What is there in this anxious, hide-bound, tiresome existence of ours, more restful and remunerative? Montaigne says, "The use of it is more sweet than of any other action of life; and for that reason it is that, if I were compelled to choose, I should sooner, I think, consent to lose my sight than my hearing and speech." The very aimlessness with which it proceeds, the serene disregard of all considerations of profit and propriety with which it follows its wandering course, and brings up anywhere or nowhere, to camp for the night, is one of its attractions. It is like a day's fishing, not valuable chiefly for the fish you bring home, but for the pleasant country through which it leads you, and the state of personal well-being and health in which it leaves you, warmed, and cheered, and content with life and friendship.

The order in which you set out upon a talk, the path which you pursue, the rules which you observe or disregard, make but little difference in the end. You may follow the advice of Immanuel Kant if you like, and begin with the weather and the roads, and go on to current events, and wind up with history, art, and philosophy. Or you may reverse the order if you prefer, like that admirable talker Clarence King, who usually set sail on some highly abstract paradox, such as "Civilization is a nervous disease," and landed in a tale of adventure in Mexico or the Rocky Mountains. Or you may follow the example of Edward Eggleston, who started in at the middle and worked out at either end, and sometimes at both. It makes no difference. If the thing is in you at all, you will find good matter for talk anywhere along the route. Hear what Montaigne says again: "In our discourse all subjects are alike to me; let there be neither weight nor depth, 't is all one; there is yet grace and pertinence; all there is tented with a mature and constant judgment, and mixed with goodness, freedom, gayety, and friendship."

How close to the mark the old essayist sends his arrow! He is right about the essential qualities of good talk. They are not merely intellectual. They are moral. Goodness of heart, freedom of spirit, gayety of temper, and friendliness of disposition,--these are four fine things, and doubtless as acceptable to God as they are agreeable to men.

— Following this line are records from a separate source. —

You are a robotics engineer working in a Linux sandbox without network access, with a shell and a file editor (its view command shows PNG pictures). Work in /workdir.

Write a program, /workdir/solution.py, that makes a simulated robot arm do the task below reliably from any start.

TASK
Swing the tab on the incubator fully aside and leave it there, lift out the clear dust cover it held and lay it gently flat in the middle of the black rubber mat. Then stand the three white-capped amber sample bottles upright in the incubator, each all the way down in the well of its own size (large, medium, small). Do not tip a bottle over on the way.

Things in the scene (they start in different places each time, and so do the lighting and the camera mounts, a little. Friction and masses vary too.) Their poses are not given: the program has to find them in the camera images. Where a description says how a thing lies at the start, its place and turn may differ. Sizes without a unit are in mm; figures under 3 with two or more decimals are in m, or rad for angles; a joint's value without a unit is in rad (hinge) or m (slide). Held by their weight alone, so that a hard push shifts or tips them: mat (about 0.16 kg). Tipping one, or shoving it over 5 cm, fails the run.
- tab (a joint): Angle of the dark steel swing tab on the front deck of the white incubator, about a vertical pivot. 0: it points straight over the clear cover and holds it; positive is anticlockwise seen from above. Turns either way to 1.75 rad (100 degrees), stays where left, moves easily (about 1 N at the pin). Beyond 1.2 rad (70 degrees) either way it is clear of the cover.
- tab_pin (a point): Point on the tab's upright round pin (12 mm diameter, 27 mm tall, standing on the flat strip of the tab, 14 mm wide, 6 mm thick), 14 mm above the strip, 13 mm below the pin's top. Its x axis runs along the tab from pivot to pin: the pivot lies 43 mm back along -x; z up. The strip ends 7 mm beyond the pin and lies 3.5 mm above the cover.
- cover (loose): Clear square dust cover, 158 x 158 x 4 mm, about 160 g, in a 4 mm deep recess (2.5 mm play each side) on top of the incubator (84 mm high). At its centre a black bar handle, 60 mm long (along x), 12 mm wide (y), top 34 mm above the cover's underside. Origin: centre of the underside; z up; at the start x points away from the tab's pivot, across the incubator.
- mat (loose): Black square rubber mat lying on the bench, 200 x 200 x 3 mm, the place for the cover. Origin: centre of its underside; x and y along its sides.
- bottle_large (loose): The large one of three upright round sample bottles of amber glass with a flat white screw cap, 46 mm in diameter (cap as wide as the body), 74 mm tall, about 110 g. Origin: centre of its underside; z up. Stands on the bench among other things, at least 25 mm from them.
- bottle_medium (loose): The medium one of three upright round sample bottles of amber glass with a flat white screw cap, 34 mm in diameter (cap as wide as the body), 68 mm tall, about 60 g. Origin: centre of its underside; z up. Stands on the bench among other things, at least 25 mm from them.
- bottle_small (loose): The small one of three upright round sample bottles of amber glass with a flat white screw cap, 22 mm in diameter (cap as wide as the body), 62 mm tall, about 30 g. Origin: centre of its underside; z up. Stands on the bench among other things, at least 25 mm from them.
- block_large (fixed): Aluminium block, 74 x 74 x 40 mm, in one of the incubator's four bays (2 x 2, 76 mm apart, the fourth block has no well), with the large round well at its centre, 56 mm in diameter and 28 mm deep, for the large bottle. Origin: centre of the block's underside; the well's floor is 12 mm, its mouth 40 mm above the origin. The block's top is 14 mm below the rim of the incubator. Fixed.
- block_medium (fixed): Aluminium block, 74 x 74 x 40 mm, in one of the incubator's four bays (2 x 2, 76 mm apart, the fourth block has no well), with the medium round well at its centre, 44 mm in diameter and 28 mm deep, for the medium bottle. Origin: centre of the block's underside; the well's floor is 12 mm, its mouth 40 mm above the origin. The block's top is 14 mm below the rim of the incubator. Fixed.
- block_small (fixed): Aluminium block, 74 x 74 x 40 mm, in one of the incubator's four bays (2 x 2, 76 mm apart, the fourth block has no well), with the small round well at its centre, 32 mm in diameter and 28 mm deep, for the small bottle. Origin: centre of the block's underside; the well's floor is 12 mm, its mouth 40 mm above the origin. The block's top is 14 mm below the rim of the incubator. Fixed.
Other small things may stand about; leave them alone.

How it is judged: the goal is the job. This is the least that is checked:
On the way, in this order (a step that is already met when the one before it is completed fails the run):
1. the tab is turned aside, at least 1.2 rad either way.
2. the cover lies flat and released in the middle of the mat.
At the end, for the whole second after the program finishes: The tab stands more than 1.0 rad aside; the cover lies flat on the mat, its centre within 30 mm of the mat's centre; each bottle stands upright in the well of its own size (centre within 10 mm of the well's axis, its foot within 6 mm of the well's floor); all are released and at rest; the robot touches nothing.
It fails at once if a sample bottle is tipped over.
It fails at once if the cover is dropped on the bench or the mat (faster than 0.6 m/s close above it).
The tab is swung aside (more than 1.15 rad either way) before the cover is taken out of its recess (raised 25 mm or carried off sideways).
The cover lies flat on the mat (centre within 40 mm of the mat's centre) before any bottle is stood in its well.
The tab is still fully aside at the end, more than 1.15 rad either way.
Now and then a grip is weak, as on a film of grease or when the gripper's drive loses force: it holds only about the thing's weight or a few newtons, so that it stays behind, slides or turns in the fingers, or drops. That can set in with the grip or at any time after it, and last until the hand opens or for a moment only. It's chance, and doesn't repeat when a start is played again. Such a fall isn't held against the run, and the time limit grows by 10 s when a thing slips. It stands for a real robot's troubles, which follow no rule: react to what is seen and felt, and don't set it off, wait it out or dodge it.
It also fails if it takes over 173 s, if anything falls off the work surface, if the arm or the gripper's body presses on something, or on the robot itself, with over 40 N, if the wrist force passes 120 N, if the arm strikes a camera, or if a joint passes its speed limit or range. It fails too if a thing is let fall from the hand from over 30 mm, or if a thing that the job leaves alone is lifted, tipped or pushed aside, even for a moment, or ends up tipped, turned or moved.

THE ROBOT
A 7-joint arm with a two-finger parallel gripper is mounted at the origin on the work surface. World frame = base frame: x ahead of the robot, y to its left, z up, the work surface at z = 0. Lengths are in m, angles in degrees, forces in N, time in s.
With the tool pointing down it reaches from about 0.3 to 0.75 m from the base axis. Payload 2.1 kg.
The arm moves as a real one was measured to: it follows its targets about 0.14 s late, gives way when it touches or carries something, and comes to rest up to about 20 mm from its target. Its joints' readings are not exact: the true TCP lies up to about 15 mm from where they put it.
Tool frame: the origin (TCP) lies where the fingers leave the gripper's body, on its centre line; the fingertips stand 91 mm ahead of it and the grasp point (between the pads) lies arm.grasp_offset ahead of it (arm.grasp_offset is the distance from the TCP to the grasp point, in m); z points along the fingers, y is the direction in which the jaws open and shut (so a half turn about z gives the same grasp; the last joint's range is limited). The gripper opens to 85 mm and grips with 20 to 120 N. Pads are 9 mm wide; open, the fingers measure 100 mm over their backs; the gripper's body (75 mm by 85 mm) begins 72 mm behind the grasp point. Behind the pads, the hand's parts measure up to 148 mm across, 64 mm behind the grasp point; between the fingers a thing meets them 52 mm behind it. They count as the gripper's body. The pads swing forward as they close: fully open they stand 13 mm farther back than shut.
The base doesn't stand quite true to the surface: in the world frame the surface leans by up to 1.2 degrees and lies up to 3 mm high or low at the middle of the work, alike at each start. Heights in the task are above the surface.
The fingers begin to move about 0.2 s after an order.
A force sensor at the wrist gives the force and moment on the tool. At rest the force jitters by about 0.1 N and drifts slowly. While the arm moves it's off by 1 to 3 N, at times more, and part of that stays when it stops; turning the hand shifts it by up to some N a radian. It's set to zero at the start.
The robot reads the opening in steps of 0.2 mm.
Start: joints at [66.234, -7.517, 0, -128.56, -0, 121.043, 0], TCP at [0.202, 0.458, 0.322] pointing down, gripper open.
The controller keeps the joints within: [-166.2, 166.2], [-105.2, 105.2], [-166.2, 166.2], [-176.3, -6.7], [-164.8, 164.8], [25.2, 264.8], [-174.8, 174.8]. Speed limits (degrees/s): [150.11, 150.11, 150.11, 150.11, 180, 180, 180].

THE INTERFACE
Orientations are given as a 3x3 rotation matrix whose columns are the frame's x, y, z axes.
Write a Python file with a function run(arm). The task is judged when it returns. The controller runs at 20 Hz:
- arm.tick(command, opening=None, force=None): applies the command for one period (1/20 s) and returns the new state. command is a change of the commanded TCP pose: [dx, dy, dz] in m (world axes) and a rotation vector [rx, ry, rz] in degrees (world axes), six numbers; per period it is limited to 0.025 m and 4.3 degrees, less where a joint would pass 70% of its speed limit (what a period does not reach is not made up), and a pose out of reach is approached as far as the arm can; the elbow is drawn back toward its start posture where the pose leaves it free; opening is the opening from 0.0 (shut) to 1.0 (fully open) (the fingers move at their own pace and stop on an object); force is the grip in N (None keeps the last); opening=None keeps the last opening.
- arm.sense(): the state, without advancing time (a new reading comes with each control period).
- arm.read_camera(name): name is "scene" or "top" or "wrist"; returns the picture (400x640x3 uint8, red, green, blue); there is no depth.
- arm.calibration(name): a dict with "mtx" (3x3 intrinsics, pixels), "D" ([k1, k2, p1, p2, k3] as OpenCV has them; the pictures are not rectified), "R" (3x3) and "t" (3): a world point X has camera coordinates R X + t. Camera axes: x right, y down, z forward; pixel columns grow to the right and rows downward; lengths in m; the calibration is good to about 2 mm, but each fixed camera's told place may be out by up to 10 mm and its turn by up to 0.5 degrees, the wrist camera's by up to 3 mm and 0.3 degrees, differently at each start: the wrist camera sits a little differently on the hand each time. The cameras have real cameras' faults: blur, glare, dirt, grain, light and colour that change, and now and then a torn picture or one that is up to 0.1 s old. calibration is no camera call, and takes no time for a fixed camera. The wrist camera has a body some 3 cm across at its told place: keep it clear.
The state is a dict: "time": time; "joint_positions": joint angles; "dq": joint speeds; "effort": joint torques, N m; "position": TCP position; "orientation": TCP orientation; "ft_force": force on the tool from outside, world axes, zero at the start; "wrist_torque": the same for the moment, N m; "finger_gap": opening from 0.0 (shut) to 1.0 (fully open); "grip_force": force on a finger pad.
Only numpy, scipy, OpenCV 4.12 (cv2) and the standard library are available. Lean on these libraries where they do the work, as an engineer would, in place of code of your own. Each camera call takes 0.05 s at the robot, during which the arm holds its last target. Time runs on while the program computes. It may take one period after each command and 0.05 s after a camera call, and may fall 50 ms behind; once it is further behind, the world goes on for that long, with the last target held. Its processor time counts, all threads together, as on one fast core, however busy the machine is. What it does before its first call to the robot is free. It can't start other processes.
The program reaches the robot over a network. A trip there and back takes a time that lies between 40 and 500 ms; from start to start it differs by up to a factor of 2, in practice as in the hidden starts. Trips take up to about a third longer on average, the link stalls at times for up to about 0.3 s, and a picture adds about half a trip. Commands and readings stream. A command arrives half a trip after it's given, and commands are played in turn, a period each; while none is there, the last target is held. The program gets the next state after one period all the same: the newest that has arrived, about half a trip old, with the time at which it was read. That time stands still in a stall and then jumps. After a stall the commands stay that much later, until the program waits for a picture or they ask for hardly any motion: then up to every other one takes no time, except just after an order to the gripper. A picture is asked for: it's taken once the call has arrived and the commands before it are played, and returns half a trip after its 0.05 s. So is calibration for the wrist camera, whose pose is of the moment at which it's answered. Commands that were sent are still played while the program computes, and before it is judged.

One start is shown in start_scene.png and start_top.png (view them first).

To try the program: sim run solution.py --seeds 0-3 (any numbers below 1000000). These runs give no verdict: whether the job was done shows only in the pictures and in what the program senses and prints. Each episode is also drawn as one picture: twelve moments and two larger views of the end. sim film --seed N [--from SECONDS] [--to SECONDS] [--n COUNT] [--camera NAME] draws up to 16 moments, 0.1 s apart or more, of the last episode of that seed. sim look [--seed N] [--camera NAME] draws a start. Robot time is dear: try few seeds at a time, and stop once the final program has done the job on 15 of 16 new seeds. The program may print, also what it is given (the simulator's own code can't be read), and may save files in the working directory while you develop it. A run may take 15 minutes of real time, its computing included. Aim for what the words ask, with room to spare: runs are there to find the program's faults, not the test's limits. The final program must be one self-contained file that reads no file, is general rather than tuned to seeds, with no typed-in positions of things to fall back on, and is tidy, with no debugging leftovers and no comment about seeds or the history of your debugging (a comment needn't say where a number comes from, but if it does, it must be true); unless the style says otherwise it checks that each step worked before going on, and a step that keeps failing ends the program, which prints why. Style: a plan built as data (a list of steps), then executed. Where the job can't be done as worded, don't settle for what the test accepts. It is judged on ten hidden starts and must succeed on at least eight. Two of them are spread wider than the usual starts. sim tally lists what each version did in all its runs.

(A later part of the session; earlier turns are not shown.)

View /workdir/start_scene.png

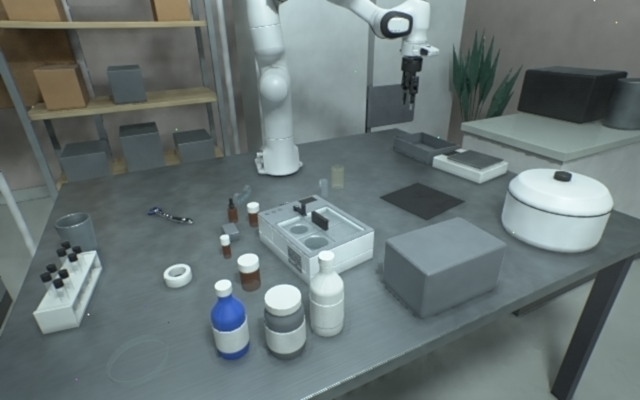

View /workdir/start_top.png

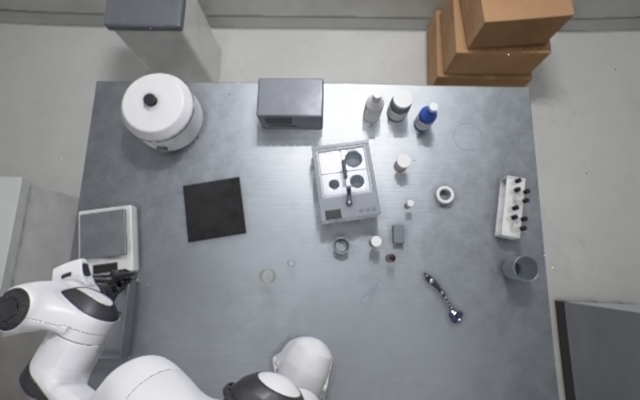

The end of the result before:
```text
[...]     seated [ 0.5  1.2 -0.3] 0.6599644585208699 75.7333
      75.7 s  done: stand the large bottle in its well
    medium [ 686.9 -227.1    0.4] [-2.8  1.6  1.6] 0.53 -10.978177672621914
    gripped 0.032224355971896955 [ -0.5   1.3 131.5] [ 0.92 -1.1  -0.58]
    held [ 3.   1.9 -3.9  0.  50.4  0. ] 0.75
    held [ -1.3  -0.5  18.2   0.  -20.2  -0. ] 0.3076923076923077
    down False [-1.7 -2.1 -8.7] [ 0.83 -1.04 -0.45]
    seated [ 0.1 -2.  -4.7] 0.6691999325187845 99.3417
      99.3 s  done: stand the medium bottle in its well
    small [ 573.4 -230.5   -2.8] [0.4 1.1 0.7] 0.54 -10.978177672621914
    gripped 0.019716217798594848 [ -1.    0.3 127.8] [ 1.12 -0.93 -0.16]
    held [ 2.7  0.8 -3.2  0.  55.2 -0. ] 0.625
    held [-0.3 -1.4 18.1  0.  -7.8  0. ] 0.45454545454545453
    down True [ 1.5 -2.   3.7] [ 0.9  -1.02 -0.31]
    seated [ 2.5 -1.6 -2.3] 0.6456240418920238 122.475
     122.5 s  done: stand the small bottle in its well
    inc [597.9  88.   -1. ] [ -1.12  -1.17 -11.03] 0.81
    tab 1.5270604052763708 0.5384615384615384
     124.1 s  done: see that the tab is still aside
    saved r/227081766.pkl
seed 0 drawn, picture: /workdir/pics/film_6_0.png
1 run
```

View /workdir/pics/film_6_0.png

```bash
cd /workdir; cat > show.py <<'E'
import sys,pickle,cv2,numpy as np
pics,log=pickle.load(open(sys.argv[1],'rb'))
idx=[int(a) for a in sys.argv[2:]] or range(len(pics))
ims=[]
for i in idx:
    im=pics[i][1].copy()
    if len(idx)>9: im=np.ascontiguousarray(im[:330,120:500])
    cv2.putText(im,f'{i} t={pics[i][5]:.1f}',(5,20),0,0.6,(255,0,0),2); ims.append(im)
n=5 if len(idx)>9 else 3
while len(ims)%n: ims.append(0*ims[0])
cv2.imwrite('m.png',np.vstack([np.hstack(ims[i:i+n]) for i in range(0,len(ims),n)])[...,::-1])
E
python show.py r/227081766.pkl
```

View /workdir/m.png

The talkability which springs out of these qualities has its roots in a good soil. On such a plant one need not look for the poison berries of malign discourse, nor for the Dead Sea apples of frivolous mockery. But fair fruit will be there, pleasant to the sight and good for food, brought forth abundantly according to the season.

III. VARIATIONS--ON A PLEASANT PHRASE FROM MONTAIGNE

Montaigne has given as our text, "Goodness, freedom, gayety, and friendship,"--these are the conditions which produce talkability. And on this fourfold theme we may embroider a few variations, by way of exposition and enlargement.

GOODNESS is the first thing and the most needful. An ugly, envious, irritable disposition is not fitted for talk. The occasions for offence are too numerous, and the way into strife is too short and easy. A touch of good-natured combativeness, a fondness for brisk argument, a readiness to try a friendly bout with any comer, on any ground, is a decided advantage in a talker. It breaks up the offensive monotony of polite concurrence, and makes things lively. But quarrelsomeness is quite another affair, and very fatal.

I am always a little uneasy in a discourse with the Reverend Bellicosus Macduff. It is like playing golf on links liable to earthquakes. One never knows when the landscape will be thrown into convulsions. Macduff has a tendency to regard a difference of opinion as a personal insult. If he makes a bad stroke he seems to think that the way to retrieve it is to deliver the next one on the head of the other player. He does not tarry for the invitation to lay on; and before you know what has happened you find yourself in a position where you are obliged to cry, "Hold, enough!" and to be liberally damned without any bargain to that effect. This is discouraging, and calculated to make one wish that human intercourse might be put, as far as Macduff is concerned, upon the gold basis of silence.